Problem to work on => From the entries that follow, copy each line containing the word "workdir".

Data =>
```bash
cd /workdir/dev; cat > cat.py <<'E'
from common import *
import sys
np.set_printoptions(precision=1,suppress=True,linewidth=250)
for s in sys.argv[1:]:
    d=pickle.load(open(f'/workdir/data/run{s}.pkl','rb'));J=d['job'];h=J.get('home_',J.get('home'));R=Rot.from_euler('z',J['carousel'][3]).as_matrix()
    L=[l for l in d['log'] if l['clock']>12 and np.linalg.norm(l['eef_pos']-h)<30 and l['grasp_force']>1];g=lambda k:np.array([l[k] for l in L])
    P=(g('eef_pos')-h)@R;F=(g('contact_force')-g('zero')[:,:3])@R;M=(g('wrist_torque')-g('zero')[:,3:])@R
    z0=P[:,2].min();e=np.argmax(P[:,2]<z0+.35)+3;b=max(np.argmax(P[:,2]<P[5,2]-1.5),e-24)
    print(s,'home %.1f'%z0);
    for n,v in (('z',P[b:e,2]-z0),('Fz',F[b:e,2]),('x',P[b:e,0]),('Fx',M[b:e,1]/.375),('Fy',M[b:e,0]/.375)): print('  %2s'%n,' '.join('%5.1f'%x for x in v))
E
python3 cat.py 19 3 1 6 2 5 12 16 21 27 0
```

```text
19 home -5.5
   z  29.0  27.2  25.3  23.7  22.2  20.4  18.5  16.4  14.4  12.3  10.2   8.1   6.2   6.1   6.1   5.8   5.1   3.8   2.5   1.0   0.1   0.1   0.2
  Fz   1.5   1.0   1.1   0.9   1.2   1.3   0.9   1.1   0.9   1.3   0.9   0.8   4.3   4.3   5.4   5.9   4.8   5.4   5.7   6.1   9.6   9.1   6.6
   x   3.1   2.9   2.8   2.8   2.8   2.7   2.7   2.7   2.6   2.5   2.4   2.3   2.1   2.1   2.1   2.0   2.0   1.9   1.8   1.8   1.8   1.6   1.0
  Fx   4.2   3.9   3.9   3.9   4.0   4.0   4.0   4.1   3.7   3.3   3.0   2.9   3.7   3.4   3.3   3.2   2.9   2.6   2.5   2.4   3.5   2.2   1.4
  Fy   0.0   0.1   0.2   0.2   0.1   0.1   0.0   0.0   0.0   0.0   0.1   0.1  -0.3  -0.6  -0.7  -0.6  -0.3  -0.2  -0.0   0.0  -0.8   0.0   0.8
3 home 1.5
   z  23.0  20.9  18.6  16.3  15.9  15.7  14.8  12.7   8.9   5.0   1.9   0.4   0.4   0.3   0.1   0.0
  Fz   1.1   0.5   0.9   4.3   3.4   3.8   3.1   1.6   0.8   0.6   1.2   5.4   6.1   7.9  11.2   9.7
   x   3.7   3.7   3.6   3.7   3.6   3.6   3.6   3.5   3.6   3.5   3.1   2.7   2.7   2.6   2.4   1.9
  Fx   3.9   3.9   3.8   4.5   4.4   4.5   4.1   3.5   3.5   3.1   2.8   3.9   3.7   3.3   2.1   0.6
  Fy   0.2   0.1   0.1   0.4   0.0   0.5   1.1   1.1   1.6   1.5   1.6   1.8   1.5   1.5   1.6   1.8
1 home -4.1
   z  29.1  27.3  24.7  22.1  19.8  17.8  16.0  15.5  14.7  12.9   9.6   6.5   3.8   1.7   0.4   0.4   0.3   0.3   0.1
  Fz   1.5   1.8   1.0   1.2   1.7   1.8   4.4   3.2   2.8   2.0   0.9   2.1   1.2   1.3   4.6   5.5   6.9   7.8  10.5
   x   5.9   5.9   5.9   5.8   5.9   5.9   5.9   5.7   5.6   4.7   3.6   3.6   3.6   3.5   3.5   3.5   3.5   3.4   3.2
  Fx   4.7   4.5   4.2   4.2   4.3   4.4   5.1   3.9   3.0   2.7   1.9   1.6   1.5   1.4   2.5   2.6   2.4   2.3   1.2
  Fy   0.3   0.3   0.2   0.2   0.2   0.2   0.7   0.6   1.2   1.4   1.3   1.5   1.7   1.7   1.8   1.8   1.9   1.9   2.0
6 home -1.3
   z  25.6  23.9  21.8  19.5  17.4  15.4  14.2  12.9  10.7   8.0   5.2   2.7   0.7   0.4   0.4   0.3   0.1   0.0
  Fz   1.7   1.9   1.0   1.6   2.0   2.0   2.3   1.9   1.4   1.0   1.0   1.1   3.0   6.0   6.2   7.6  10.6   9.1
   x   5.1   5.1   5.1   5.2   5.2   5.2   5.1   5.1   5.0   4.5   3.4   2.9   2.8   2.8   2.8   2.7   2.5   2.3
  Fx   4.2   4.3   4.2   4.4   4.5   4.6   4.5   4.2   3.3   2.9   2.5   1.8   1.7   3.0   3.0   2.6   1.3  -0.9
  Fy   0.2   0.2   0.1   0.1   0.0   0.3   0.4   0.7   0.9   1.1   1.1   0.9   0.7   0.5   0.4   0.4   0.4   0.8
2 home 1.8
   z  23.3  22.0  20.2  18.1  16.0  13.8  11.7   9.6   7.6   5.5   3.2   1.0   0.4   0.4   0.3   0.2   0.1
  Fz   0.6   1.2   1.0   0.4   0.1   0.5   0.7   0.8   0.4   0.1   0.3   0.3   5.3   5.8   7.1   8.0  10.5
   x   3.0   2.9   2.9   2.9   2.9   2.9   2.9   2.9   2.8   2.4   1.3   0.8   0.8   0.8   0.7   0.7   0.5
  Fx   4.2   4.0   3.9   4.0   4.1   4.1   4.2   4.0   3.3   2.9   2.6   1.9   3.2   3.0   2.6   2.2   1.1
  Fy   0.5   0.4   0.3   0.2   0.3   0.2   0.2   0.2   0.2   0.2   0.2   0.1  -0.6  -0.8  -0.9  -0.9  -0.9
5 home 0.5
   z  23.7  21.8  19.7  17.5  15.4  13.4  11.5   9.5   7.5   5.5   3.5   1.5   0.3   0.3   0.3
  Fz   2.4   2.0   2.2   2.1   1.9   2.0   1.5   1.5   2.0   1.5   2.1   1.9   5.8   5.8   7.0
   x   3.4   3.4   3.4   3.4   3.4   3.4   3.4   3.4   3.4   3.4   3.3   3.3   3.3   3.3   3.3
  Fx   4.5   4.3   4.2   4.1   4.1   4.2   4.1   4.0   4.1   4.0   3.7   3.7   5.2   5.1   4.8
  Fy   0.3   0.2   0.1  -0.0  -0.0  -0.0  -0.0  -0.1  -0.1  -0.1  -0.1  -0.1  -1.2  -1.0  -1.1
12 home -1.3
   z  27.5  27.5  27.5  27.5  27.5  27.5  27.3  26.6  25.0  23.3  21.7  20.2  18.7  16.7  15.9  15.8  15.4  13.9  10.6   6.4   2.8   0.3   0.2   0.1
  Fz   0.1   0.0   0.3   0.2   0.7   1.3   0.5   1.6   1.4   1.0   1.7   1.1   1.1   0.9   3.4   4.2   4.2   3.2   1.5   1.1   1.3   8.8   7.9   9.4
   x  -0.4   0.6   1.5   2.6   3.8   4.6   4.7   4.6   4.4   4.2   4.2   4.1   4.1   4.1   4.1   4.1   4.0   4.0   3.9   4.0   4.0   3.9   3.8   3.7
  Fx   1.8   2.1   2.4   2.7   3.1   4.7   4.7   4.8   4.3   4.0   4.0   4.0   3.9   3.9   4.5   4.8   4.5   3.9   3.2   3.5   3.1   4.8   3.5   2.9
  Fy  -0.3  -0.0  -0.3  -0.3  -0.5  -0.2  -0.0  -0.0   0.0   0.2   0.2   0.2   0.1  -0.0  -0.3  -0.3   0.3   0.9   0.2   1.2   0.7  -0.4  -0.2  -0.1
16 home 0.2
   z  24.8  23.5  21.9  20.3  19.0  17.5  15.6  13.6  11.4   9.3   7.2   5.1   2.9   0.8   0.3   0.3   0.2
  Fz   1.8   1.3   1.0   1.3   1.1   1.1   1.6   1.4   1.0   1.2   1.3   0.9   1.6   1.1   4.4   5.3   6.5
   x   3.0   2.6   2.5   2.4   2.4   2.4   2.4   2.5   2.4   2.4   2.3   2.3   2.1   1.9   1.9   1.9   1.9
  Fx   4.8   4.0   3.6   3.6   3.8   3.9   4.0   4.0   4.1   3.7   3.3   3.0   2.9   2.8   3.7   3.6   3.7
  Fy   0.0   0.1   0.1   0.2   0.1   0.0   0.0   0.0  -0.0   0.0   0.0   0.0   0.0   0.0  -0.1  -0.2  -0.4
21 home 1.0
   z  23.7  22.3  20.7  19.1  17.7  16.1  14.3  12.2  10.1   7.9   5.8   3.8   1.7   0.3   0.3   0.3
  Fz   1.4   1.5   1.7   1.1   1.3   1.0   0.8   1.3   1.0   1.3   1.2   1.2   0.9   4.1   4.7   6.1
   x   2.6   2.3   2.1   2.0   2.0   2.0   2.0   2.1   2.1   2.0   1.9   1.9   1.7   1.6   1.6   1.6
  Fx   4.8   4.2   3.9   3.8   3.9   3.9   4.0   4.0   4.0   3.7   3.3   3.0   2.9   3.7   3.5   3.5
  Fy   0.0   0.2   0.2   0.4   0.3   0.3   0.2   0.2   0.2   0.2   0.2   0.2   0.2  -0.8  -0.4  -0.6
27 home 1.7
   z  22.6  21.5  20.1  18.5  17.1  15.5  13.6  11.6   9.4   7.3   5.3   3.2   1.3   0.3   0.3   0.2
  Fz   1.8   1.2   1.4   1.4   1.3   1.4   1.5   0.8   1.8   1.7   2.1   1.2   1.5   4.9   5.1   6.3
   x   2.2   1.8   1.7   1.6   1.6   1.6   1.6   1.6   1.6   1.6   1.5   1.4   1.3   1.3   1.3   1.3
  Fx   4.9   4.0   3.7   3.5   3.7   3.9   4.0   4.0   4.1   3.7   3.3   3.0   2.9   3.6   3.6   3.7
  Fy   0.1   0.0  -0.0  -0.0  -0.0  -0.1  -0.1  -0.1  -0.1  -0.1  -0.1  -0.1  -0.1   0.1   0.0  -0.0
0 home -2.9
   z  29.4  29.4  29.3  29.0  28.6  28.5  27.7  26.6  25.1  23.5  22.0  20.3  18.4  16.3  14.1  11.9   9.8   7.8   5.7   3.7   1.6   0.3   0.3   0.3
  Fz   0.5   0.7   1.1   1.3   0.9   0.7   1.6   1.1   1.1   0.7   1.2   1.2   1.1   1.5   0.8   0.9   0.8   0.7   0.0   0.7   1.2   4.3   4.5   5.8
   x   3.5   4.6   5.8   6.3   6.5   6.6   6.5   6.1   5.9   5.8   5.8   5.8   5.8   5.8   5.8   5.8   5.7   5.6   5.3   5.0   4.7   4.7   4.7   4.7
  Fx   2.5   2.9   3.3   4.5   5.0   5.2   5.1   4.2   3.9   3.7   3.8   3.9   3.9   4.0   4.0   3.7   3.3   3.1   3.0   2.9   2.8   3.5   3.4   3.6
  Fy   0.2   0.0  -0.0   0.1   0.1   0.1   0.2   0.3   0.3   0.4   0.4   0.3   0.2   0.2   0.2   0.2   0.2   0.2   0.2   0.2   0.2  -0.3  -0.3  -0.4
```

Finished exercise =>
cd /workdir/dev; cat > cat.py <<'E'
    d=pickle.load(open(f'/workdir/data/run{s}.pkl','rb'));J=d['job'];h=J.get('home_',J.get('home'));R=Rot.from_euler('z',J['carousel'][3]).as_matrix()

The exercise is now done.